Network Delay Time medium

Problem Statement

You are given a network of n nodes, labeled from 1 to n. You are also given times, a list of travel times as directed edges (u, v, w), where u is the source node, v is the target node, and w is the time it takes for a signal to travel from source to target.
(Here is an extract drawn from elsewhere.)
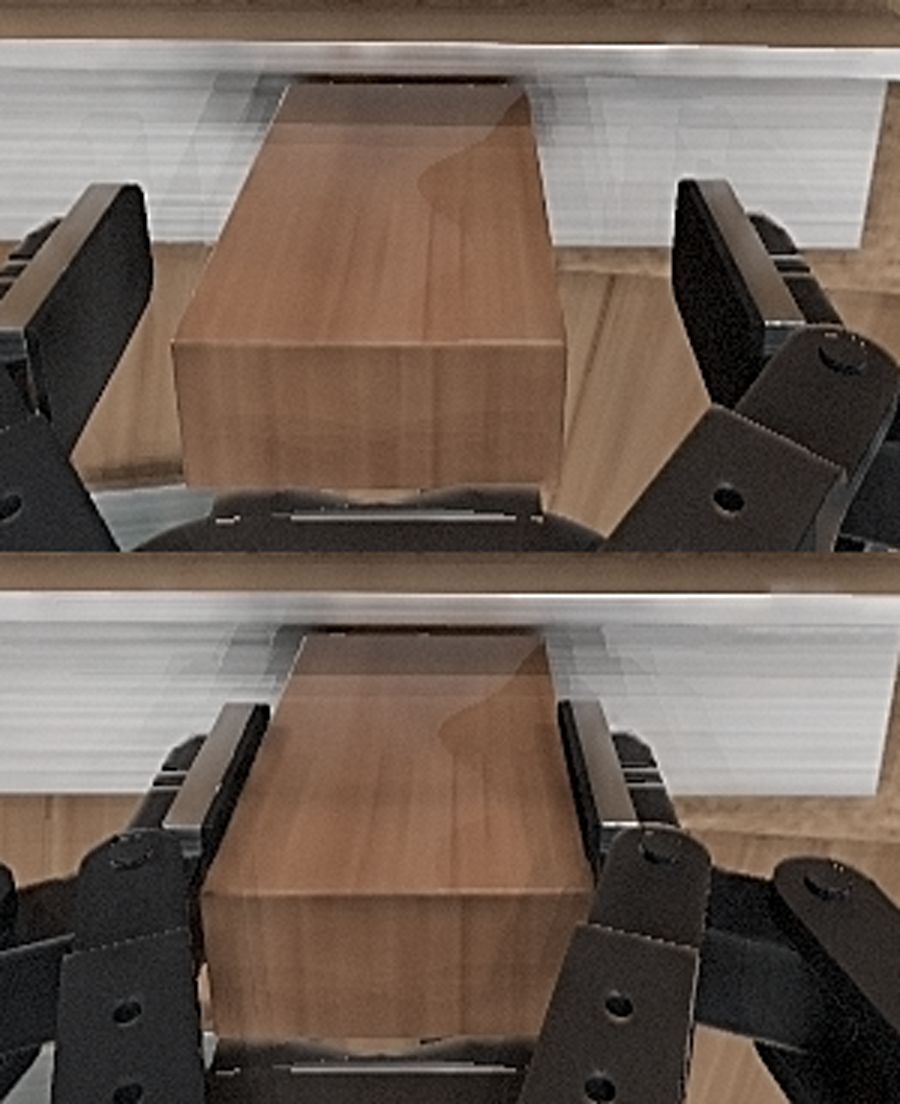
Now, we send a signal from a certain node k. Your task is to find the minimum time it takes for all the n nodes to receive the signal. If it is impossible, return -1.

Example 1

Input: times = [[2,1,1],[2,3,1],[3,4,1]], n = 4, k = 2 Output: 2

Explanation: The graph looks like this:

2 --> 1 (1 unit time)
2 --> 3 (1 unit time)
3 --> 4 (1 unit time)

The minimum time to reach all nodes from node 2 is 2 (2->3->4).

Example 2

Input: times = [[1,2,1]], n = 2, k = 1 Output: 1

Explanation: The graph looks like this:

1 --> 2 (1 unit time)

The minimum time to reach all nodes from node 1 is 1.

Steps

  1. Represent the graph: Use an adjacency list to represent the directed graph. The adjacency list will store the destination nodes and the weights of the edges for each source node.

  2. Dijkstra's Algorithm: Use Dijkstra's algorithm to find the shortest path from the starting node k to all other nodes. Dijkstra's is ideal because it efficiently finds the shortest paths in a graph with non-negative edge weights.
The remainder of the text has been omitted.